Sometimes you acquire a company for the assets and sometimes you do it for the talent. Today Workday announced it was buying Rallyteam, a San Francisco startup that helps companies keep talented employees by matching them with more challenging opportunities in-house.

The companies did not share the purchase price or the number of Rallyteam employees who would be joining Workday .

In this case, Workday appears to be acquiring the talent. It wants to take the Rallyteam team and incorporate it into the company’s engineering unit to beef up its machine learning efforts, while taking advantage of the expertise it has built up over the years connecting employees with interesting internal projects.

“With Rallyteam, we gain incredible team members who created a talent mobility platform that uses machine learning to help companies better understand and optimize their workforces by matching a worker’s interests, skills and connections with relevant jobs, projects, tasks and people,” Workday’s Cristina Goldt wrote in a blog post announcing the acquisition.

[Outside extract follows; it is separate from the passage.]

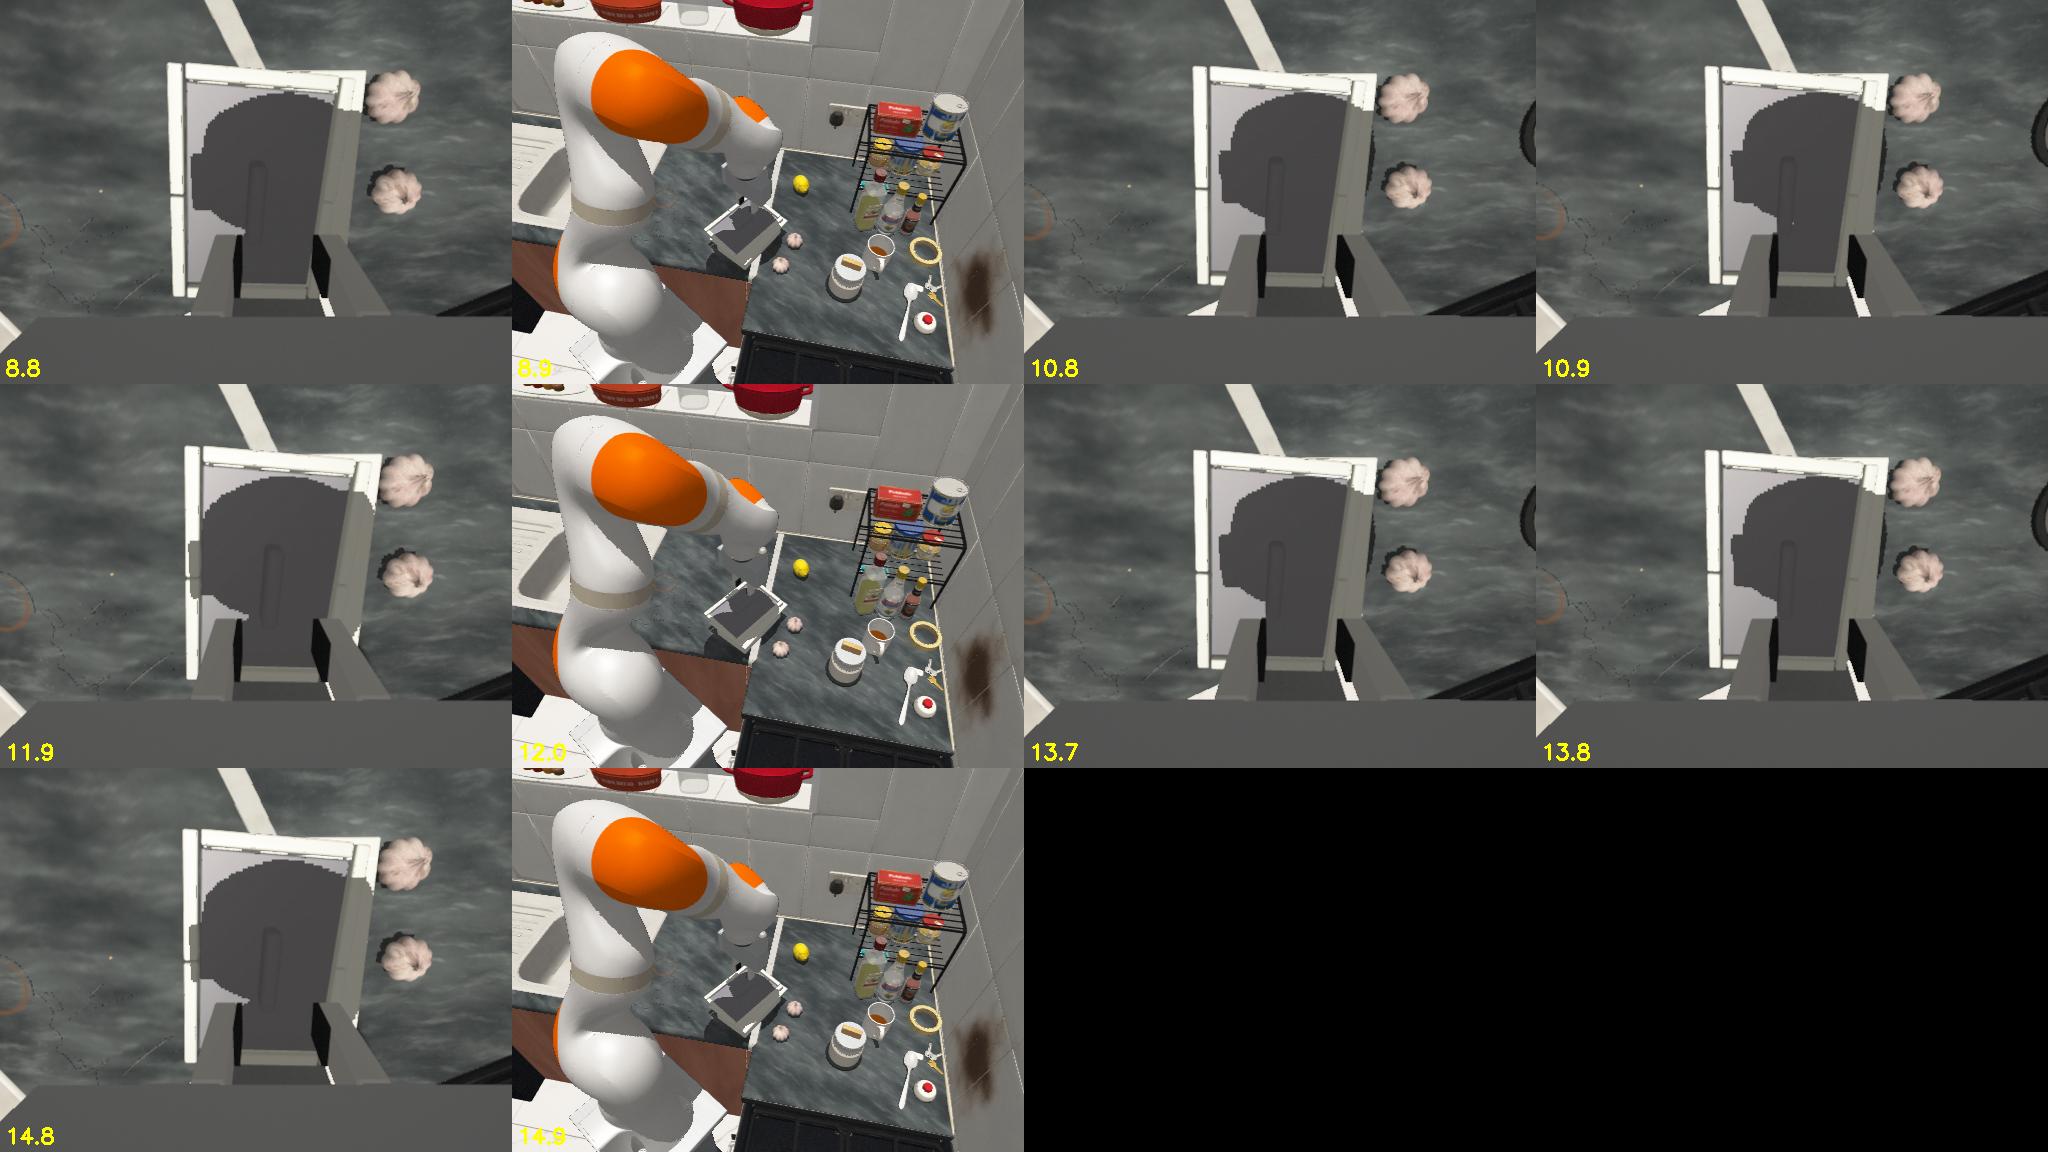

Rallyteam, which was founded in 2013, and launched at TechCrunch Disrupt San Francisco in September 2014, helps employees find interesting internal projects that might otherwise get outsourced. “I knew there were opportunities that existed [internally] because as a manager, I was constantly outsourcing projects even though I knew there had to be people in the company that could solve this problem,” Rallyteam’s Huan Ho told TechCrunch’s Frederic Lardinois at the launch. Rallyteam was a service designed to solve this issue.

Last fall the company raised $8.6 million led by Norwest Ventures with participation from Storm Ventures, Cornerstone OnDemand and Wilson Sonsini.

Workday provides a SaaS platform for human resources and finance, so the Rallyteam approach fits nicely within the scope of the Workday business. This is the 10th acquisition for Workday and the second this year.

Chart: Crunchbase

Workday raised over $230 million before going public in 2012.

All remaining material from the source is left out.